Le Capharnaüm dans ma tête et les histoires de tous les jours
Qui est un génie aujourd'hui en avait les prémices quatre ans plus tôt. C'est de moi, bien sûr, dont je parle. Si cette trop grande honnêteté vous agace (et vous blesse) vous, chers lecteurs, vous pouvez quitter ce blog sans demander votre reste.
MAIS NON VOYONS ! Je plaisante...
Je veux juste parler de... ma jeunesse, mes années lycée. Si lointaines... A vrai dire je n'étais pas une grande amatrice du lycée, il y régnait une ambiance un peu lourde, où le moindre retard ou absence prenait des proportions grandiloquentes et les codes entre élèves étaient presque aussi stéréotypés que Facebook (que j'ai quitté il y a deux ans. Je sais, c'est pourtant plutôt pratique pour la diffusion publicitaire de son blog... tant pis !! HAHA !!) Ma classe de première-terminale était cependant majoritairement assez sympathique, un microcosme assez agréable où la pratique littéraire dans ce clan de scientifiques brillants et acharnés n'était pas méprisée. Les têtes de classe diffusaient leurs états d'âme en poèmes, on s'entretenaient sur des projets de roman.
Loin de toute poésie et monde imaginaire, j'ai commencé à écrire mes "théories", articles sur les phénomènes du monde réel qui m'entourait. Ceci est la première, un court compte-rendu sur ce que j'ai observé autour de moi, des confidences que j'ai reçues, des anecdotes que j'ai vécues et où j'ai relevé les points communs entre certains de mes amis, garçons sensibles et amoureux... selon un schéma particulier, et pas si rare.
A savoir que ce texte date un peu et que j'ai quelque peu changé mon point de vue depuis. Chaque histoire et chaque caractère n'équivaut pas un autre, ce n'est que dans un objectif humoristique que je range tout le monde dans le même panier.
A messieurs RC, JN, WS et QM, qui ont été mes charmants objets d'étude.
A Tom et Julien, que j'ai rencontrés plus tard, et qui correspondent plus ou moins au profil.

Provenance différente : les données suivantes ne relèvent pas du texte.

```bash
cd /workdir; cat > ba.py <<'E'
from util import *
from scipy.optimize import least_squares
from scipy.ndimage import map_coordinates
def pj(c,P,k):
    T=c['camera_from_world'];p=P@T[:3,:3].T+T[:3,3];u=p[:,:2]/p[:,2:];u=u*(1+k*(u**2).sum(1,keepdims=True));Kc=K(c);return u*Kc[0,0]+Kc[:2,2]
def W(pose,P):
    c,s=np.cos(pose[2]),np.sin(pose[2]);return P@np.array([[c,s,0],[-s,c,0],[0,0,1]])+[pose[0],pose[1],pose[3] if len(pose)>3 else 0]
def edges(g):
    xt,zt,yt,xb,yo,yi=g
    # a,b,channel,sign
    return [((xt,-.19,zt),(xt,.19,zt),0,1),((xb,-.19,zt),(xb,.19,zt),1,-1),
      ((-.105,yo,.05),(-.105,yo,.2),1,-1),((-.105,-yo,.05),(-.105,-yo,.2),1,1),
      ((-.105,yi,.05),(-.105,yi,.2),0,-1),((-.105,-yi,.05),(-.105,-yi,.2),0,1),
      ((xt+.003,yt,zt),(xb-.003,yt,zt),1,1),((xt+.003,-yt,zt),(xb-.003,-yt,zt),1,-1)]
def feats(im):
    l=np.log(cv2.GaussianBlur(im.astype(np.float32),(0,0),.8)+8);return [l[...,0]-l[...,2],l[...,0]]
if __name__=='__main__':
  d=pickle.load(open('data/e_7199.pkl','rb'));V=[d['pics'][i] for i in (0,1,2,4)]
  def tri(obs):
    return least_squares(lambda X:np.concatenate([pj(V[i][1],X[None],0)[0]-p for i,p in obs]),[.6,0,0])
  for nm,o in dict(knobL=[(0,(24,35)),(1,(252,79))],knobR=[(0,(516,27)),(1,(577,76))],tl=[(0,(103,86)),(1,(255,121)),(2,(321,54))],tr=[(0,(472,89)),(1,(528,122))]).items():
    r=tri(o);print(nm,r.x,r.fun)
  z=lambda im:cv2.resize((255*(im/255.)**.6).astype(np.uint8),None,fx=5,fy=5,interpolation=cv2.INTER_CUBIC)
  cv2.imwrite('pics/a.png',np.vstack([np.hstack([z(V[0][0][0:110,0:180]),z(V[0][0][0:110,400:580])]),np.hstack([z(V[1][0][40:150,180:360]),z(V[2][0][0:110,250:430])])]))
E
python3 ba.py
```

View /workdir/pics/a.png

Théorie de la fille idéale
Vous : une fille sympa, un ou deu ex sur votre tableau de chasse
Lui : Mec timide, pas mal, bon élève, la fierté de ses parents, l'amour de ses profs. Pas trop votre style, mais malgré tout sympathique. Tableau de chasse : le néant (on s'en serait douté !)
Bref, vous tombez amoureuse. Bon, on lui donnerait le bon Dieu sans confession, mais vous êtes maîtresse de votre art et suffisamment diabolique pour le détourner du droit chemin. Vous vous faites très vite amie avec lui et LÀ, vous percevez votre principal obstacle : votre niais est amoureux d'une fille depuis au moins un an ou deux, si ce n'est depuis le CE1 ! Une fille qui vous le laisserait volontiers, et qui fréquemment ne le sait pas. Votre rivale implicite ! Souvent une connaissance, une fille plus ou moins sympa, une amie à lui. La fille idéale, le fléau de ces dernières années. Des mois de combats intensifs et rudes où la victoire est savoureuse même s'il vous aura soutenu jusqu'au bout qu'il l'aime ! Et toujours cette légère frénésie de vouloir tout arrêter et de sauter dans les bras d'un mec qui a juste envie de coucher. Un vrai mec quoi, sans sentiments, juste du pur sexe, le prototype des préjugés ! Plus qu'un mythe, malheureusement, on dirait que les effets des OGM rendent impuissants !
Mais je répète, le résultat est souvent plaisant. On dirait même que votre travail de succube aurait... trop bien marché ?
En fait, Eve, elle a juste donné une pomme bio à Adam.